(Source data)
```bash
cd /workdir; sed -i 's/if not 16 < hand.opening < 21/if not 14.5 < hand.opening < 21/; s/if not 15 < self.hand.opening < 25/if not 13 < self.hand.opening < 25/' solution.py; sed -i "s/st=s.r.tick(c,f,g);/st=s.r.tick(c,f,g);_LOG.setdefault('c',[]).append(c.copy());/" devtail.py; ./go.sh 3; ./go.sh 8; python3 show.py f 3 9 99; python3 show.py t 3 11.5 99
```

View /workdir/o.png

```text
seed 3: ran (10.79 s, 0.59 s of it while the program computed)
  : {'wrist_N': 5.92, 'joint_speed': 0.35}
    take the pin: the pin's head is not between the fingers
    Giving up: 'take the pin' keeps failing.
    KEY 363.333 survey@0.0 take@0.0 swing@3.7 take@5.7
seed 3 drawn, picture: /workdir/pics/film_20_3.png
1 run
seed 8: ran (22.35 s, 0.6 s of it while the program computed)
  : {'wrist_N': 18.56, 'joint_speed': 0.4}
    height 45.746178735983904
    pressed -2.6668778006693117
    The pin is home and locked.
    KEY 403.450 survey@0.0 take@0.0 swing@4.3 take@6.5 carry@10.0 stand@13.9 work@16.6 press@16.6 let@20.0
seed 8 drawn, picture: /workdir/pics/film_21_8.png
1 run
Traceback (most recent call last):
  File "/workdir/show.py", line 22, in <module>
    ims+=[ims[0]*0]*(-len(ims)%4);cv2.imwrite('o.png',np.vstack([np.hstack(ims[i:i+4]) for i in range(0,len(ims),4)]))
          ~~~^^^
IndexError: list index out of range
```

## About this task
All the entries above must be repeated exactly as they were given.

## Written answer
```bash
cd /workdir; sed -i 's/if not 16 < hand.opening < 21/if not 14.5 < hand.opening < 21/; s/if not 15 < self.hand.opening < 25/if not 13 < self.hand.opening < 25/' solution.py; sed -i "s/st=s.r.tick(c,f,g);/st=s.r.tick(c,f,g);_LOG.setdefault('c',[]).append(c.copy());/" devtail.py; ./go.sh 3; ./go.sh 8; python3 show.py f 3 9 99; python3 show.py t 3 11.5 99
```

View /workdir/o.png

```text
seed 3: ran (10.79 s, 0.59 s of it while the program computed)
  : {'wrist_N': 5.92, 'joint_speed': 0.35}
    take the pin: the pin's head is not between the fingers
    Giving up: 'take the pin' keeps failing.
    KEY 363.333 survey@0.0 take@0.0 swing@3.7 take@5.7
seed 3 drawn, picture: /workdir/pics/film_20_3.png
1 run
seed 8: ran (22.35 s, 0.6 s of it while the program computed)
  : {'wrist_N': 18.56, 'joint_speed': 0.4}
    height 45.746178735983904
    pressed -2.6668778006693117
    The pin is home and locked.
    KEY 403.450 survey@0.0 take@0.0 swing@4.3 take@6.5 carry@10.0 stand@13.9 work@16.6 press@16.6 let@20.0
seed 8 drawn, picture: /workdir/pics/film_21_8.png
1 run
Traceback (most recent call last):
  File "/workdir/show.py", line 22, in <module>
    ims+=[ims[0]*0]*(-len(ims)%4);cv2.imwrite('o.png',np.vstack([np.hstack(ims[i:i+4]) for i in range(0,len(ims),4)]))
          ~~~^^^
IndexError: list index out of range
```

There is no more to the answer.